Ce sont des bénévoles. Ils ont un vrai boulot par ailleurs, une famille, une vie. Ils font ça le soir, le week-end, dans les interstices. Ils crées leur bébé à la force des bras, dans le silence, sans que personne ne le sache vraiment. Et quand la salle est pleine et que le premier accord part, ils sont là, dans un coin, à regarder. Pas sur scène. Pas sous les projecteurs. Dans un coin. Et ce sourire qu’ils ont à ce moment-là, ce sourire-là, je l’ai, je l’ai photographié. C’est le plus beau de la soirée.
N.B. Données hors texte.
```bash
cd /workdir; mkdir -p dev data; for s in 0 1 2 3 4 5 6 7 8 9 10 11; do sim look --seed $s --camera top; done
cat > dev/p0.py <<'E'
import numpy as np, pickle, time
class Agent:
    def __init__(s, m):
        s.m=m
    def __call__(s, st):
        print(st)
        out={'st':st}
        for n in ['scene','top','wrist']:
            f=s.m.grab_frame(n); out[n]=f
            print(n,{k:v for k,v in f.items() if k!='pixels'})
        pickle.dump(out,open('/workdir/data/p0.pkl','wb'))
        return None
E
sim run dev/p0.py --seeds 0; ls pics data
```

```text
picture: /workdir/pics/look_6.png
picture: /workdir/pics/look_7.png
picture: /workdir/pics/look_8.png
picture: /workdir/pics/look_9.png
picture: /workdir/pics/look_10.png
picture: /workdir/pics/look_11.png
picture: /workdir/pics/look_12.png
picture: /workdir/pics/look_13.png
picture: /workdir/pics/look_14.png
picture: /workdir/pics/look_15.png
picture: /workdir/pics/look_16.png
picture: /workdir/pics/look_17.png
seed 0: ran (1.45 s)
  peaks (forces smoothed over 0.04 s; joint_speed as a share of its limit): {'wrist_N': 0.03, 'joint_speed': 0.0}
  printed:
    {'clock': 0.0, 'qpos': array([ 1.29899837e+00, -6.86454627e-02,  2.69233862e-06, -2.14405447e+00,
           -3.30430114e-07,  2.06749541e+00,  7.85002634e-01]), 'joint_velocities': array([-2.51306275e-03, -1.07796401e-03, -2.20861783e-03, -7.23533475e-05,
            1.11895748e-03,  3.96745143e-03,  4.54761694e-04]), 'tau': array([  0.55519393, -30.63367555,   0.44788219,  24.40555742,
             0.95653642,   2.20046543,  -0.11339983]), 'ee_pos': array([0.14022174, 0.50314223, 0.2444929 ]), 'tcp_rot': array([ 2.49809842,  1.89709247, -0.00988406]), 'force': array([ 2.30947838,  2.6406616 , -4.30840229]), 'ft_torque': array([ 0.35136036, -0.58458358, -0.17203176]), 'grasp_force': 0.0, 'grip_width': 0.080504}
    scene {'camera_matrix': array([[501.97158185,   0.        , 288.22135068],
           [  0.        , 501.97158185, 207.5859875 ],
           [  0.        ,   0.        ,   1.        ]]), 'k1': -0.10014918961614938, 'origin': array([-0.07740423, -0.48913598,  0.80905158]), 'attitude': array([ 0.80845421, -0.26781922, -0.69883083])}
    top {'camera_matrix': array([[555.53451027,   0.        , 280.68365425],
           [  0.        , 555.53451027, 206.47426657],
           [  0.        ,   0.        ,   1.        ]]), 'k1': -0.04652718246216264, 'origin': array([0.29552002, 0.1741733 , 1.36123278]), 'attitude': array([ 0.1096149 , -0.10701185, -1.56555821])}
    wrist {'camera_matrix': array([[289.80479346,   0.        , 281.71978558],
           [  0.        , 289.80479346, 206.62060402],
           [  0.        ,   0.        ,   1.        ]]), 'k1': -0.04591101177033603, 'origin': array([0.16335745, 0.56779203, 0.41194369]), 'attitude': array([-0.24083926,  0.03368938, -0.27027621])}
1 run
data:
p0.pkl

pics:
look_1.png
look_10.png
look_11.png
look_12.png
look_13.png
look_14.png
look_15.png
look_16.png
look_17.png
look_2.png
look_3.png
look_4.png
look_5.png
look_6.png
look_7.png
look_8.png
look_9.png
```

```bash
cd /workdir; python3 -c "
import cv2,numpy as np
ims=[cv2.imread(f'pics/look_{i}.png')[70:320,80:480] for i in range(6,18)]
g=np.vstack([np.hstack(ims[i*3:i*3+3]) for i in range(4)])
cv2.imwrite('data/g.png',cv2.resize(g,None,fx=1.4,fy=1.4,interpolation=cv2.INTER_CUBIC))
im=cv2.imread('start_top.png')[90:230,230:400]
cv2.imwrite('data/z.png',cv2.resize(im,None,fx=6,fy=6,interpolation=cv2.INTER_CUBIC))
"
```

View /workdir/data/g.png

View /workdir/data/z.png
Donnez-leur un salaire et ils deviendraient des professionnels. Mais ils sont déjà des professionnels. Juste sans la paie.
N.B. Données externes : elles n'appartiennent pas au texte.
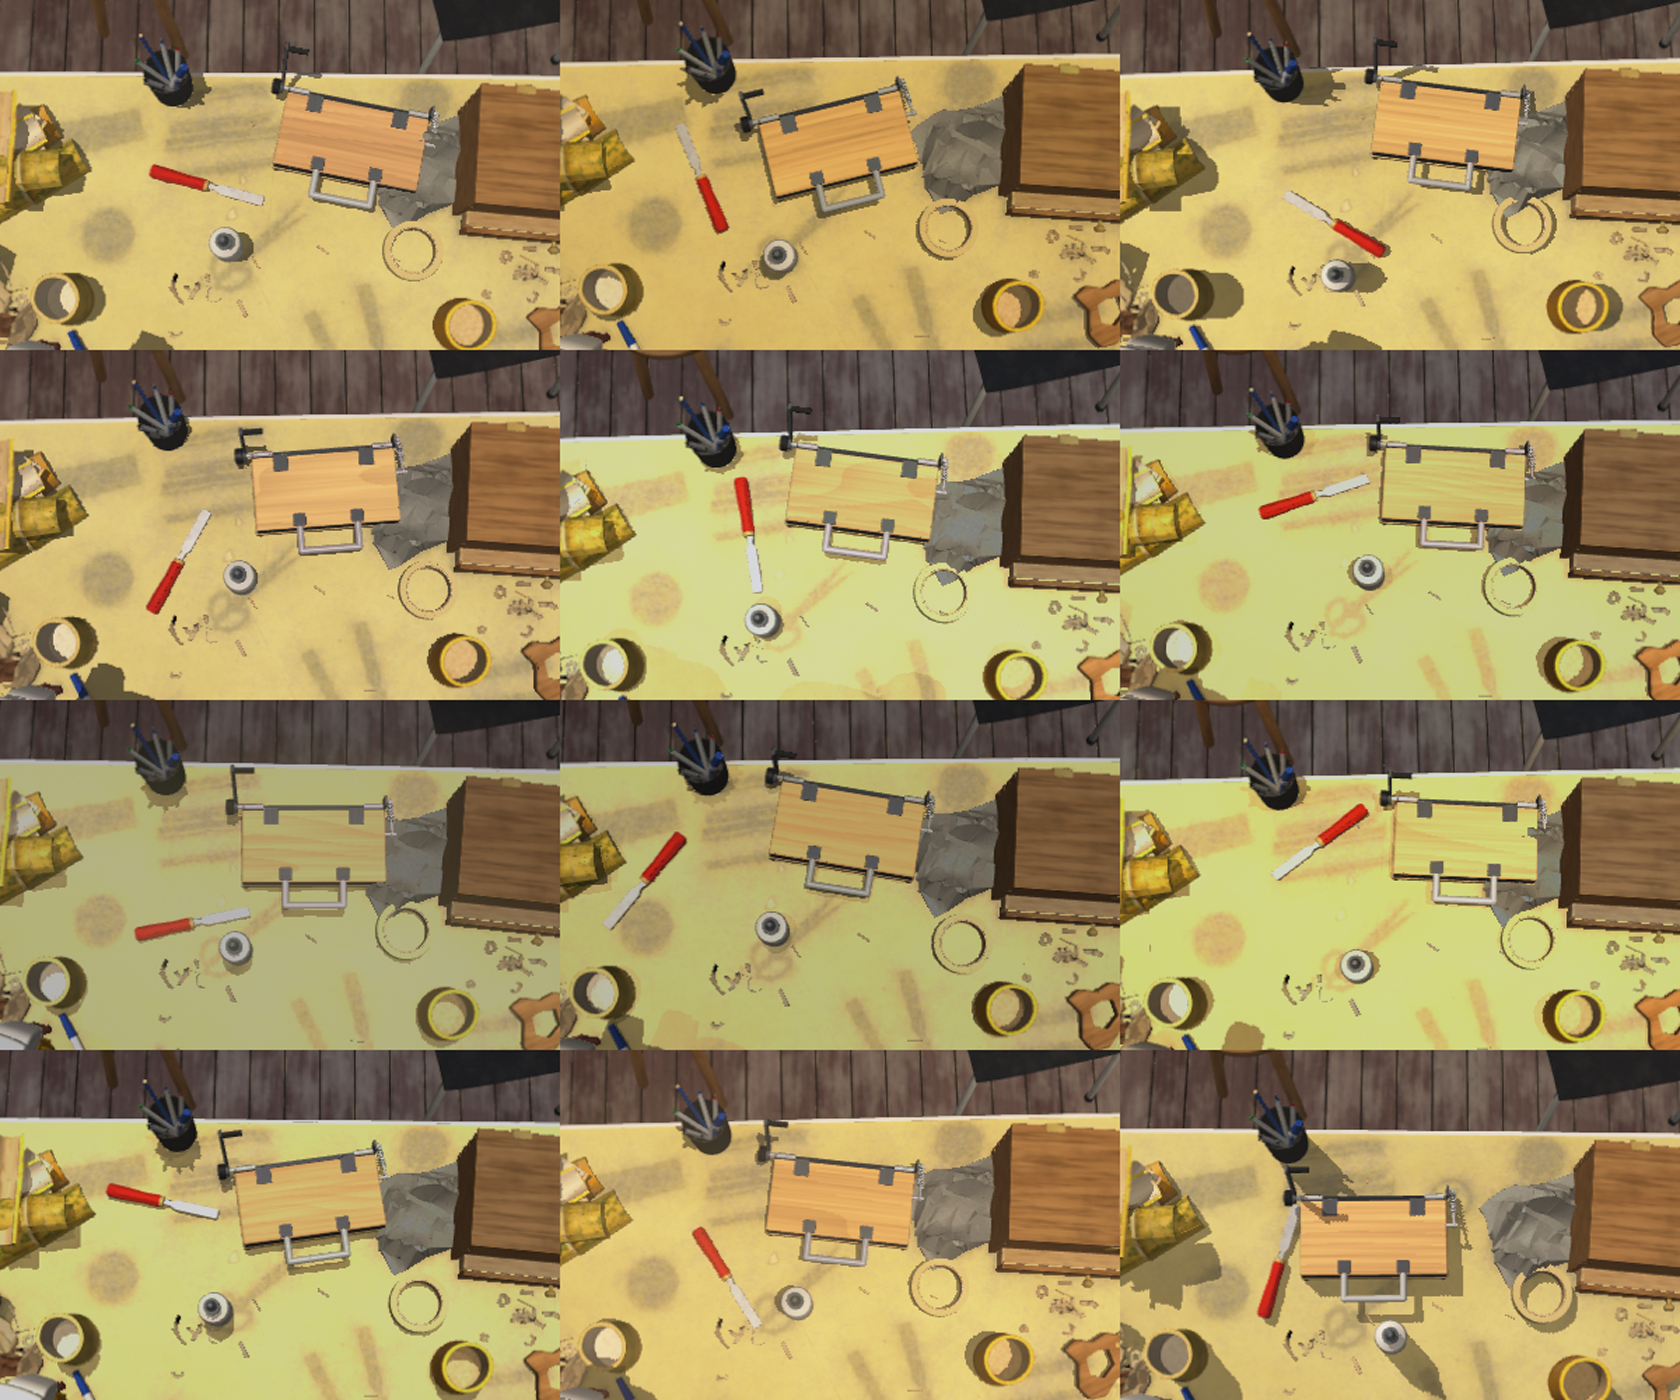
Élysée Montmartre en plein bocage
Il y a aussi cette autre figure que je croise dans le bocage. Le tenancier du bar des villes d’à côté. En apparence, c’est simple, un comptoir, des bières, quelques tables. Mais regardez le planning affiché derrière lui. Regardez les noms sur l’ardoise. Regardez comment il parle des groupes qu’il programme, les rendez vous des asso, les tournées, les dates, les disponibilités, les cachets négociés au centime près.
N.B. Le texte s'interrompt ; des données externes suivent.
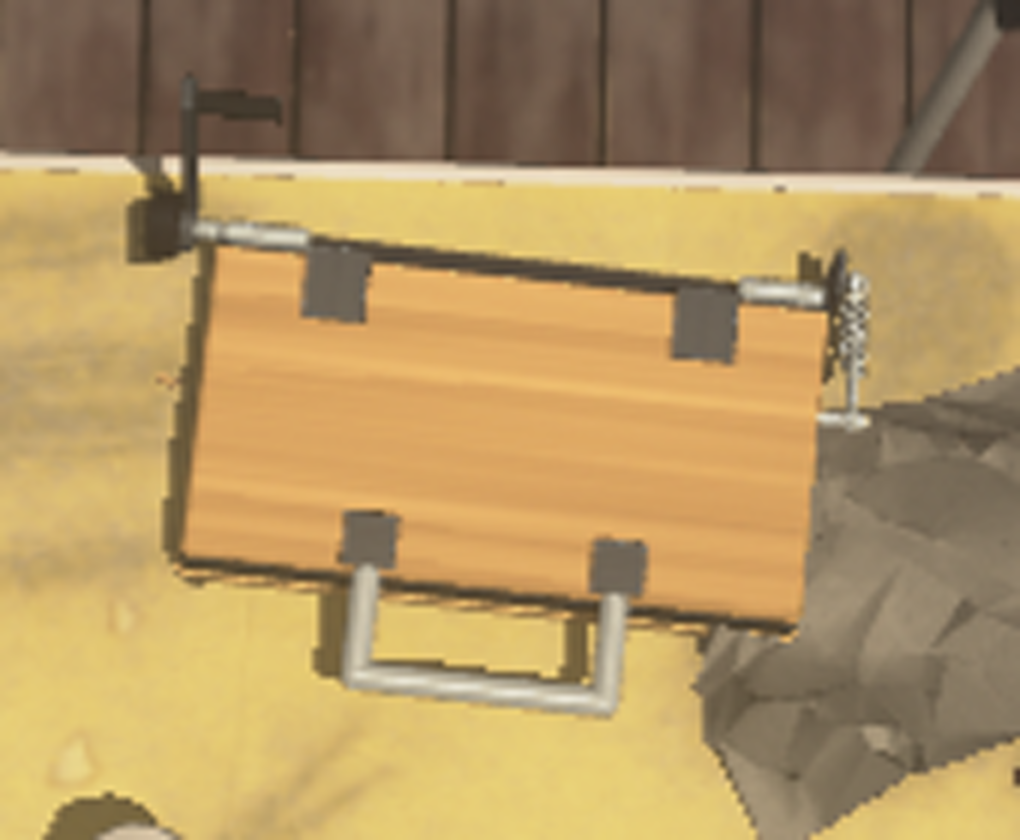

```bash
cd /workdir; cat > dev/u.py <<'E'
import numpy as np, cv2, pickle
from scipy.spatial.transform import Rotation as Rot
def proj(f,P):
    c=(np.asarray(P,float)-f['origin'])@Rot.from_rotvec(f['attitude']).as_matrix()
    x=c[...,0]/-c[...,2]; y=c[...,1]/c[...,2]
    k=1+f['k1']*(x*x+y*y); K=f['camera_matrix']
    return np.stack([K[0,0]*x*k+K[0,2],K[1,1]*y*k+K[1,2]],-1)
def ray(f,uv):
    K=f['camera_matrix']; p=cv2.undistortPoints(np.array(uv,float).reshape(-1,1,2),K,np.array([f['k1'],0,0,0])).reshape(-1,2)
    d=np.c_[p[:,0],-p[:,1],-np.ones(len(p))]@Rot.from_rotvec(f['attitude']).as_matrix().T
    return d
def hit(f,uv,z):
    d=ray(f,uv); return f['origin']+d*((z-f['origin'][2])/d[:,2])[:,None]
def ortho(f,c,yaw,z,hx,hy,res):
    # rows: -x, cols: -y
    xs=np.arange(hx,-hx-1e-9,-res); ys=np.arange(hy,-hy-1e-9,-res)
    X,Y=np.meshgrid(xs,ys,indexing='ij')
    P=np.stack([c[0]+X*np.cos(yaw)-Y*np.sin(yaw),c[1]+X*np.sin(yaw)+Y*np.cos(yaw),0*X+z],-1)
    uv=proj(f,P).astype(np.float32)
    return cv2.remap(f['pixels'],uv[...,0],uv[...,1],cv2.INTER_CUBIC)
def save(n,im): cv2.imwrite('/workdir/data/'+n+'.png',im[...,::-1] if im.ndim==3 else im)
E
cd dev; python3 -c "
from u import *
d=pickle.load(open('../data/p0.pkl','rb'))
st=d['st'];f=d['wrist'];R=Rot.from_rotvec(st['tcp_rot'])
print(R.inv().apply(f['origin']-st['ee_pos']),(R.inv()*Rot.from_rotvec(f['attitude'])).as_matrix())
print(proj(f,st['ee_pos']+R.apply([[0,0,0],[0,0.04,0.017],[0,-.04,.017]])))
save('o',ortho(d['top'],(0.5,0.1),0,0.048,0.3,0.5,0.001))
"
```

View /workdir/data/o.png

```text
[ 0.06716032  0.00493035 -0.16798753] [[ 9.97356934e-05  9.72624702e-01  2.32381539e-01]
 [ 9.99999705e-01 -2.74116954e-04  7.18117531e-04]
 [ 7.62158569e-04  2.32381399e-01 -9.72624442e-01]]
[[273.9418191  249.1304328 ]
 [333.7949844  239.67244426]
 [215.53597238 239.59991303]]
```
Cet homme n’est plus un patron de bar. Il est directeur artistique. Programmateur. Booker. Il a passé l’année à construire sa saison comme d’autres construisent un festival. Un groupe en janvier, deux en mars, une soirée thématique en mai, l’été qu’on anticipe dès l’automne. Il connaît le circuit, les agents, les groupes qui montent, ceux qui sont fiables, ceux qui annulent. Il sait ce que son public aime et il sait comment le surprendre.
Ce bar, c’est son Élysée Montmartre à lui. Même exigence, même amour du détail, même conviction que la musique mérite un cadre qui la respecte, juste sans les deux mille places et le budget qui va avec. Juste lui, son comptoir, son équipe, ses bières, et une programmation qui ferait rougir bien des salles officielles.
Il ne fait pas ça pour l’argent. Enfin, il faut que ça tourne, évidemment. Mais ce n’est pas ce qui le lève le matin. Ce qui le lève le matin, c’est la prochaine date. Le prochain groupe. La prochaine salle pleine.
Dans vingt ans et plus
Dans vingt ans, cette salle aura peut-être changé. le pub sera devenue une boutique. Le groupe qui jouait ce soir n’existera peut-être plus. Certains visages que j’ai photographiés ne seront peut-être plus là.
Les photos, elles, seront là.
Et quelqu’un les regardera et se souviendra que c’était bien. Que c’était bruyant et chaud, un peu bordélique. Et que la bière était tiède et que le son clippait par moments et que c’était exactement ce qu’il fallait.
Mes boitiers ne font pas de l’art. mais, de donner vie à ce qui existe dans le temps, dans ces salles où personne d’autre ne regarde.